Dubai: A Palestinian was killed in an overnight Israeli military raid in the Qalandiya refugee camp near Ramallah in the West Bank, medical and regime sources said on Tuesday.

The 21-year-old Mahmoud Adwan was killed when occupation troops entered the camp to make an arrest, triggering clashes with residents, the sources said.

The regime’s army confirmed that its special forces had launched a raid on the camp and claimed that its troops responded when they came under fire.

It added in a statement that one of the “terrorists” had been hit while a spokeswoman said she did not know whether or not he had been killed.

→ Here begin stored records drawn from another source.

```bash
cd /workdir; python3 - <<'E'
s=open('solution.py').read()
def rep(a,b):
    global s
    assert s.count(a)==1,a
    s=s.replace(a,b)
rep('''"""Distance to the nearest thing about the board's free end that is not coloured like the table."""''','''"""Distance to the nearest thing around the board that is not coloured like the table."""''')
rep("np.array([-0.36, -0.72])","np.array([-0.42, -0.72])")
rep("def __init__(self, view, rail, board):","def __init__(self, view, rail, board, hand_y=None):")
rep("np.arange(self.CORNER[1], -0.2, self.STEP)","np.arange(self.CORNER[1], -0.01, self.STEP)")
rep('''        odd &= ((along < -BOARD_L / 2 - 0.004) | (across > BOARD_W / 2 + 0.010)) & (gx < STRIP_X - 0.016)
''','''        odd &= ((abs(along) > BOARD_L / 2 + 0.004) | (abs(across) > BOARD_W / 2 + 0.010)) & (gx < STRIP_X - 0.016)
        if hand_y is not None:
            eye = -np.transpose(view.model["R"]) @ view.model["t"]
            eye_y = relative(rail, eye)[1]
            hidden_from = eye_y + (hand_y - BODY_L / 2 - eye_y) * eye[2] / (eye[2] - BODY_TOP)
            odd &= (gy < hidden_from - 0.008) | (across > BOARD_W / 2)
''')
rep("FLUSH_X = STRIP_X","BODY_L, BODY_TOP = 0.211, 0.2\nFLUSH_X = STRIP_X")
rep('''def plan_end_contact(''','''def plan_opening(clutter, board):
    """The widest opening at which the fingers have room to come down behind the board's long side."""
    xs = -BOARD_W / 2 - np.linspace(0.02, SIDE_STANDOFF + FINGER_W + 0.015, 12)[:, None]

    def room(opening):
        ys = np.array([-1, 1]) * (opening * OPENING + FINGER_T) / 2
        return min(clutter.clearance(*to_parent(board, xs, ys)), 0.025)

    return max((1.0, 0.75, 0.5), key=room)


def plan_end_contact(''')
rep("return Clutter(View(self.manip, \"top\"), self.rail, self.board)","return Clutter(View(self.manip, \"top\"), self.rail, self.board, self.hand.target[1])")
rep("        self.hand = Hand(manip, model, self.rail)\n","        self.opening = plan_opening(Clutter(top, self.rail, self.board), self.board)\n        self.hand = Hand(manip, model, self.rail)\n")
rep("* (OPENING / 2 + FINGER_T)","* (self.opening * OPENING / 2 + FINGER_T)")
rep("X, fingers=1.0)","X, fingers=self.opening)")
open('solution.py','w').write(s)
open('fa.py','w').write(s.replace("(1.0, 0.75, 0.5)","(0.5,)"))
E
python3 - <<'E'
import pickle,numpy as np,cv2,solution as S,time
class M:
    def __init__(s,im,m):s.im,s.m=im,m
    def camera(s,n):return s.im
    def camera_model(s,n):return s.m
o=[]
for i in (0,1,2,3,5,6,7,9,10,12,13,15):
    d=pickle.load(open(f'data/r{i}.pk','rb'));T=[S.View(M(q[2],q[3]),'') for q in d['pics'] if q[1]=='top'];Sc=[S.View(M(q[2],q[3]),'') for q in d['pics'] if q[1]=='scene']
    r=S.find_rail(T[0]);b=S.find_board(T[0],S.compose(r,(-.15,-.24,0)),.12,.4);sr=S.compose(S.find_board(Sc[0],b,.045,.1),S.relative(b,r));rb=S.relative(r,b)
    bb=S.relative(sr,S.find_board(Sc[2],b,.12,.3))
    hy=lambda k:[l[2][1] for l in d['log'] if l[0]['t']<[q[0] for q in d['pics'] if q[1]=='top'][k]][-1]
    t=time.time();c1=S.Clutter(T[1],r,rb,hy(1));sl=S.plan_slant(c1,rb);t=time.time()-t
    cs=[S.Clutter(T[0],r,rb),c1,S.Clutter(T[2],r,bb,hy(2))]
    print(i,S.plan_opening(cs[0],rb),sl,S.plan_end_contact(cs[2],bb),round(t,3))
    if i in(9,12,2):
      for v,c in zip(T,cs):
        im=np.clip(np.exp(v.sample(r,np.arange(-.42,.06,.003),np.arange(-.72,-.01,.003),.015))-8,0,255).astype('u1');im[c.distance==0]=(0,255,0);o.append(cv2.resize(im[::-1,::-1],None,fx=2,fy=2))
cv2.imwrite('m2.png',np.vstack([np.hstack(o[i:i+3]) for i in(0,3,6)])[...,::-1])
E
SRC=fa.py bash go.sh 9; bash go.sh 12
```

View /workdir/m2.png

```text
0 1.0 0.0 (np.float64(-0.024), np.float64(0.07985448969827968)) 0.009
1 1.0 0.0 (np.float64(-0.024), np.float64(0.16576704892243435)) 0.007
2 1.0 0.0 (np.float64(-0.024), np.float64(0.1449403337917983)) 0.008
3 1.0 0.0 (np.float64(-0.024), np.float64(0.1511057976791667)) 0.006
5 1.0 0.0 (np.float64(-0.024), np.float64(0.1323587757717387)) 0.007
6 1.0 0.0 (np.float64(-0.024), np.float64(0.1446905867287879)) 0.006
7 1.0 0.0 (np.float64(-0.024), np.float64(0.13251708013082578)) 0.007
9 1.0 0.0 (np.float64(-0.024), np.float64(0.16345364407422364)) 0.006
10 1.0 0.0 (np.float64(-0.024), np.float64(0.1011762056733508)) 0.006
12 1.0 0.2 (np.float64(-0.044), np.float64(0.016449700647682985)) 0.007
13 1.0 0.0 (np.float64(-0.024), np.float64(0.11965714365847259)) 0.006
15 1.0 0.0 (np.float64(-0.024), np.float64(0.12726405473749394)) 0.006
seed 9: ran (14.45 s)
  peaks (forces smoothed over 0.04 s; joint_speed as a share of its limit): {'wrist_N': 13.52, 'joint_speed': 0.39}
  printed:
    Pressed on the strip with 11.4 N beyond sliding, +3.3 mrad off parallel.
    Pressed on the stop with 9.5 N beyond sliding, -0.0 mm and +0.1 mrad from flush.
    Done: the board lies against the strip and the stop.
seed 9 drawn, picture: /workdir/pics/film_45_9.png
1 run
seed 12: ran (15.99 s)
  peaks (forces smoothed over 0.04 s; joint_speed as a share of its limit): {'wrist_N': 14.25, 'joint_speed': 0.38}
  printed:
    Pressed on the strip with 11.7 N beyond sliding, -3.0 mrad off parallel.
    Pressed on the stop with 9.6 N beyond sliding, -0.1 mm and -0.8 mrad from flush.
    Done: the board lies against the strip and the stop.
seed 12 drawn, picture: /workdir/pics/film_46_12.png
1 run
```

Witnesses said residents of Qalandia refugee camp threw stones at the Israeli soldiers and the man Adwan was watching from the roof of his home when he was shot.

He was dead on arrival at Palestine Medical Complex in Ramallah, with a bullet wound to the head, sources at the complex said.

Last week a Palestinian minister died after a confrontation with Israeli police in the West Bank.

The incident came with tensions running high in the occupied territories after months of unrest, and follows the death of a senior Palestinian official last week in a confrontation with Israeli troops.

According to an AFP tally, around 20 Palestinians have been killed since June in Israeli army operations in the West Bank.

Meanwhile, regime police on Tuesday arrested 10 members of extremist anti-Palestinian group Lehava which has been linked to an attack last month on a Jewish-Palestinian school.

“Ten suspects, members of the Lehava organisation, have been arrested for questioning following incitement and calls for racist acts of violence and terror,” Israeli police said in a statement.

Among those detained was the head of Lehava, which saw three of its members arrested last week on suspicion of torching a classroom at the Hand-in-Hand school, a rare symbol of coexistence in Occupied Jerusalem.

The November 29 attack saw the classroom badly damaged and slogans including ‘Death to Arabs’ and ‘There’s no coexistence with cancer’ scrawled on the walls in Hebrew.

Lehava activists follow the teachings of the late Meir Kahana, a virulently anti-Arab rabbi whose Kach party was banned by the Israeli regime, and its members fight against intermarriage.

Kahana was murdered in New York in 1990, but his ideology still inspires loyalty among Jewish extremists.